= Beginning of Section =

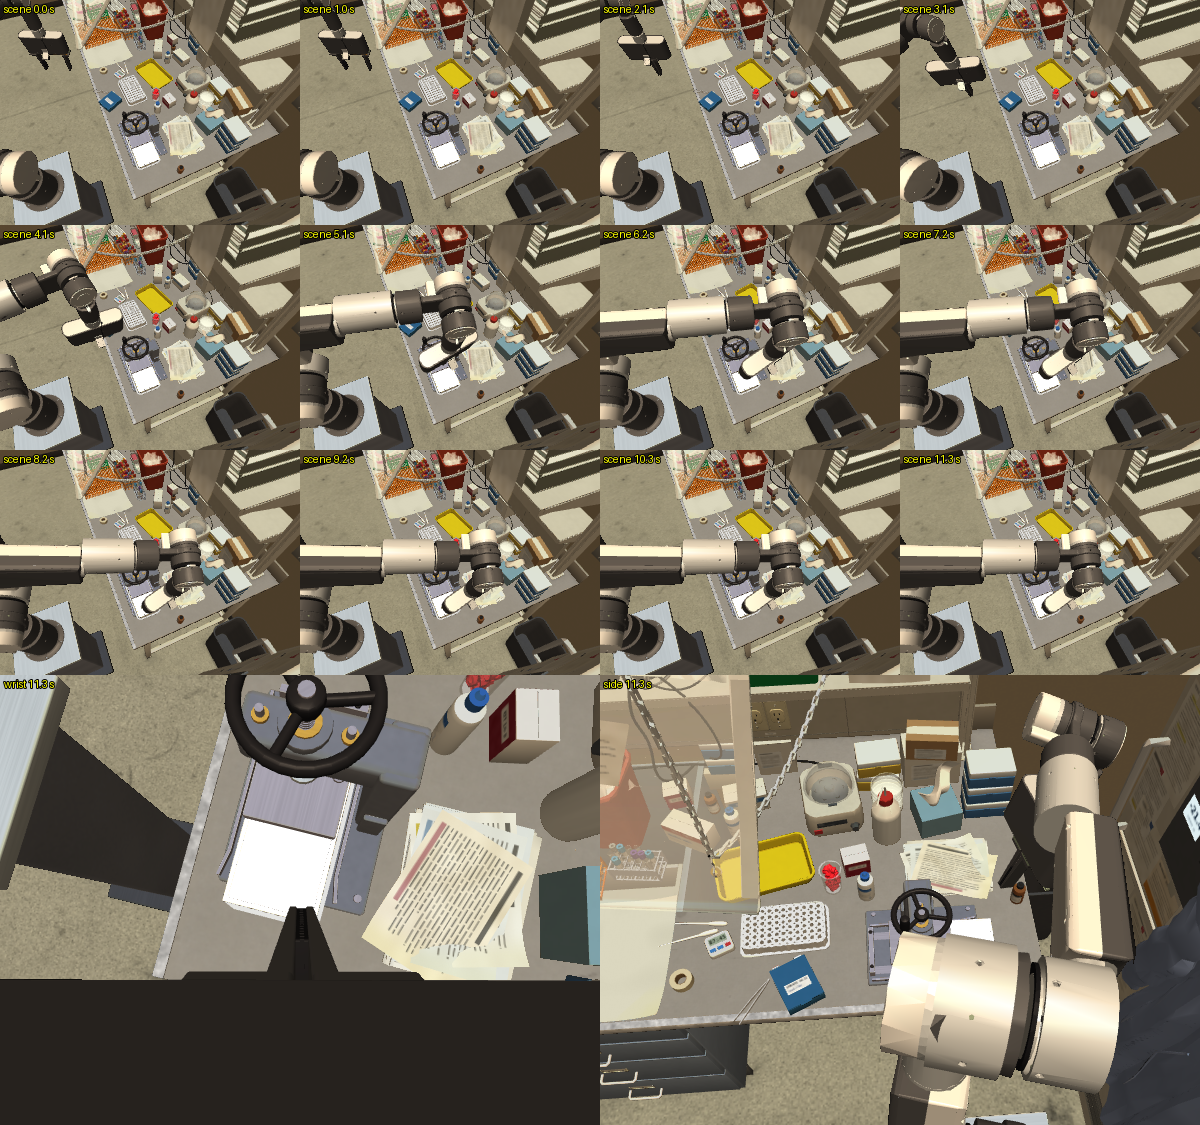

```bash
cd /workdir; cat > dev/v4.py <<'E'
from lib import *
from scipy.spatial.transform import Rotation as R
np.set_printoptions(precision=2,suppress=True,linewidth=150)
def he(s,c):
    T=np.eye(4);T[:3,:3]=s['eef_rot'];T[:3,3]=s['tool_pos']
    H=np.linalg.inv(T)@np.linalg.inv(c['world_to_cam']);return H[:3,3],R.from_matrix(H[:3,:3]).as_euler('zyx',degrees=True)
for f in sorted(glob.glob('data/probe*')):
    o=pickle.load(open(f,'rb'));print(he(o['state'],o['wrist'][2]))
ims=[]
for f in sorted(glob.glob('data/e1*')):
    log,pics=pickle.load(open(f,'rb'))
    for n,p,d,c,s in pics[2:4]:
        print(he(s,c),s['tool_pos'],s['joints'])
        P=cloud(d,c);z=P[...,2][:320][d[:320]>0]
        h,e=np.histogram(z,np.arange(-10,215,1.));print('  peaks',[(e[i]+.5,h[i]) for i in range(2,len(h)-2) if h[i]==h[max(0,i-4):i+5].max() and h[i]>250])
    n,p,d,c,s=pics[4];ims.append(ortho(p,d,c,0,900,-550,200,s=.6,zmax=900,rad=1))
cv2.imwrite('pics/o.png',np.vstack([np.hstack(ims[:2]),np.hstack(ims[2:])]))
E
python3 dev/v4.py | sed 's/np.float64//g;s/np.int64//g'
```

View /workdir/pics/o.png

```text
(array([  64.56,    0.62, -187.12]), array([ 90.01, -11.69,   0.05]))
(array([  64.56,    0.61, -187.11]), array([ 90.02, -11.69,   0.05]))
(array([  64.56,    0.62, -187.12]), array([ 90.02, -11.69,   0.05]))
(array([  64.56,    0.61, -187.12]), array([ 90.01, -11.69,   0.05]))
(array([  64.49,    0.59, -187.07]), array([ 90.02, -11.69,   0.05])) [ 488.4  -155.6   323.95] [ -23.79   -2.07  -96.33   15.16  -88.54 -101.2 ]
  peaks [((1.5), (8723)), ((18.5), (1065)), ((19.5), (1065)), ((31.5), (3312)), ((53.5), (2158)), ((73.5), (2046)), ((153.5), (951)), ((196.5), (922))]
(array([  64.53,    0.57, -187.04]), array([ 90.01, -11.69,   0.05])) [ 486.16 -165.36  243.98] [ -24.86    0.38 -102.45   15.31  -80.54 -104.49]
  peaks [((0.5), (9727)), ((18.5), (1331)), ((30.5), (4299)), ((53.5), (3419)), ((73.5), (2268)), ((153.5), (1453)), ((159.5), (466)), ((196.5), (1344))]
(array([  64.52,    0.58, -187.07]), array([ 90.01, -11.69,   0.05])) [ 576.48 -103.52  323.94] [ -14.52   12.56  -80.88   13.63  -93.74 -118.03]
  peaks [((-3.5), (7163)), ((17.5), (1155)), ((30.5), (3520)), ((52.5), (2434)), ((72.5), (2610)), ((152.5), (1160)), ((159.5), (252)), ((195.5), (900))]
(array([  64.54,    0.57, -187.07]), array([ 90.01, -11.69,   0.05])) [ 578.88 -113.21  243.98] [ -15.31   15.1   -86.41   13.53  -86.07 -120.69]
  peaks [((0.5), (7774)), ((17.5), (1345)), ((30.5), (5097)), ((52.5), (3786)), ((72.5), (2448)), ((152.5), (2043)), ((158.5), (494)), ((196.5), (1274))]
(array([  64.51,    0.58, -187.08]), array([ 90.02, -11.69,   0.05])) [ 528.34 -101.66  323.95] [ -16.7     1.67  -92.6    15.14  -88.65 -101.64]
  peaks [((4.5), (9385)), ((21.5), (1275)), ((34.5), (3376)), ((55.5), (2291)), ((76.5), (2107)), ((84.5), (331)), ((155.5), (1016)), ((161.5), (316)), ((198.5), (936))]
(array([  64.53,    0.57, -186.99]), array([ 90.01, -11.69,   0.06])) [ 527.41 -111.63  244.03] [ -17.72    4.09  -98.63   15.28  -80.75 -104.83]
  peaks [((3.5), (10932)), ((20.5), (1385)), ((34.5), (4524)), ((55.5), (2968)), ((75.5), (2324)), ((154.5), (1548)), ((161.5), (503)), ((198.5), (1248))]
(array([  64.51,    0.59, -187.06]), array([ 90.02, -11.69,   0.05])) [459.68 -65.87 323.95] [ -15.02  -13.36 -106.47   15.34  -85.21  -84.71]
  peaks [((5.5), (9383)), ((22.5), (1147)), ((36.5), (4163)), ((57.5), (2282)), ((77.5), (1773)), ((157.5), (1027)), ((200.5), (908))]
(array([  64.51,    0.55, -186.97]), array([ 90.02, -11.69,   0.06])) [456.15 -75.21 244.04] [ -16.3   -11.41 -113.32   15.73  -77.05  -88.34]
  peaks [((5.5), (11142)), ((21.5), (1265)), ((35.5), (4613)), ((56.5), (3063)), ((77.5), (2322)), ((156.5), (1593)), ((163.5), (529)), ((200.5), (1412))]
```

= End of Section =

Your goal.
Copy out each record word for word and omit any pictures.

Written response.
```bash
cd /workdir; cat > dev/v4.py <<'E'
from lib import *
from scipy.spatial.transform import Rotation as R
np.set_printoptions(precision=2,suppress=True,linewidth=150)
def he(s,c):
    T=np.eye(4);T[:3,:3]=s['eef_rot'];T[:3,3]=s['tool_pos']
    H=np.linalg.inv(T)@np.linalg.inv(c['world_to_cam']);return H[:3,3],R.from_matrix(H[:3,:3]).as_euler('zyx',degrees=True)
for f in sorted(glob.glob('data/probe*')):
    o=pickle.load(open(f,'rb'));print(he(o['state'],o['wrist'][2]))
ims=[]
for f in sorted(glob.glob('data/e1*')):
    log,pics=pickle.load(open(f,'rb'))
    for n,p,d,c,s in pics[2:4]:
        print(he(s,c),s['tool_pos'],s['joints'])
        P=cloud(d,c);z=P[...,2][:320][d[:320]>0]
        h,e=np.histogram(z,np.arange(-10,215,1.));print('  peaks',[(e[i]+.5,h[i]) for i in range(2,len(h)-2) if h[i]==h[max(0,i-4):i+5].max() and h[i]>250])
    n,p,d,c,s=pics[4];ims.append(ortho(p,d,c,0,900,-550,200,s=.6,zmax=900,rad=1))
cv2.imwrite('pics/o.png',np.vstack([np.hstack(ims[:2]),np.hstack(ims[2:])]))
E
python3 dev/v4.py | sed 's/np.float64//g;s/np.int64//g'
```

View /workdir/pics/o.png

```text
(array([  64.56,    0.62, -187.12]), array([ 90.01, -11.69,   0.05]))
(array([  64.56,    0.61, -187.11]), array([ 90.02, -11.69,   0.05]))
(array([  64.56,    0.62, -187.12]), array([ 90.02, -11.69,   0.05]))
(array([  64.56,    0.61, -187.12]), array([ 90.01, -11.69,   0.05]))
(array([  64.49,    0.59, -187.07]), array([ 90.02, -11.69,   0.05])) [ 488.4  -155.6   323.95] [ -23.79   -2.07  -96.33   15.16  -88.54 -101.2 ]
  peaks [((1.5), (8723)), ((18.5), (1065)), ((19.5), (1065)), ((31.5), (3312)), ((53.5), (2158)), ((73.5), (2046)), ((153.5), (951)), ((196.5), (922))]
(array([  64.53,    0.57, -187.04]), array([ 90.01, -11.69,   0.05])) [ 486.16 -165.36  243.98] [ -24.86    0.38 -102.45   15.31  -80.54 -104.49]
  peaks [((0.5), (9727)), ((18.5), (1331)), ((30.5), (4299)), ((53.5), (3419)), ((73.5), (2268)), ((153.5), (1453)), ((159.5), (466)), ((196.5), (1344))]
(array([  64.52,    0.58, -187.07]), array([ 90.01, -11.69,   0.05])) [ 576.48 -103.52  323.94] [ -14.52   12.56  -80.88   13.63  -93.74 -118.03]
  peaks [((-3.5), (7163)), ((17.5), (1155)), ((30.5), (3520)), ((52.5), (2434)), ((72.5), (2610)), ((152.5), (1160)), ((159.5), (252)), ((195.5), (900))]
(array([  64.54,    0.57, -187.07]), array([ 90.01, -11.69,   0.05])) [ 578.88 -113.21  243.98] [ -15.31   15.1   -86.41   13.53  -86.07 -120.69]
  peaks [((0.5), (7774)), ((17.5), (1345)), ((30.5), (5097)), ((52.5), (3786)), ((72.5), (2448)), ((152.5), (2043)), ((158.5), (494)), ((196.5), (1274))]
(array([  64.51,    0.58, -187.08]), array([ 90.02, -11.69,   0.05])) [ 528.34 -101.66  323.95] [ -16.7     1.67  -92.6    15.14  -88.65 -101.64]
  peaks [((4.5), (9385)), ((21.5), (1275)), ((34.5), (3376)), ((55.5), (2291)), ((76.5), (2107)), ((84.5), (331)), ((155.5), (1016)), ((161.5), (316)), ((198.5), (936))]
(array([  64.53,    0.57, -186.99]), array([ 90.01, -11.69,   0.06])) [ 527.41 -111.63  244.03] [ -17.72    4.09  -98.63   15.28  -80.75 -104.83]
  peaks [((3.5), (10932)), ((20.5), (1385)), ((34.5), (4524)), ((55.5), (2968)), ((75.5), (2324)), ((154.5), (1548)), ((161.5), (503)), ((198.5), (1248))]
(array([  64.51,    0.59, -187.06]), array([ 90.02, -11.69,   0.05])) [459.68 -65.87 323.95] [ -15.02  -13.36 -106.47   15.34  -85.21  -84.71]
  peaks [((5.5), (9383)), ((22.5), (1147)), ((36.5), (4163)), ((57.5), (2282)), ((77.5), (1773)), ((157.5), (1027)), ((200.5), (908))]
(array([  64.51,    0.55, -186.97]), array([ 90.02, -11.69,   0.06])) [456.15 -75.21 244.04] [ -16.3   -11.41 -113.32   15.73  -77.05  -88.34]
  peaks [((5.5), (11142)), ((21.5), (1265)), ((35.5), (4613)), ((56.5), (3063)), ((77.5), (2322)), ((156.5), (1593)), ((163.5), (529)), ((200.5), (1412))]
```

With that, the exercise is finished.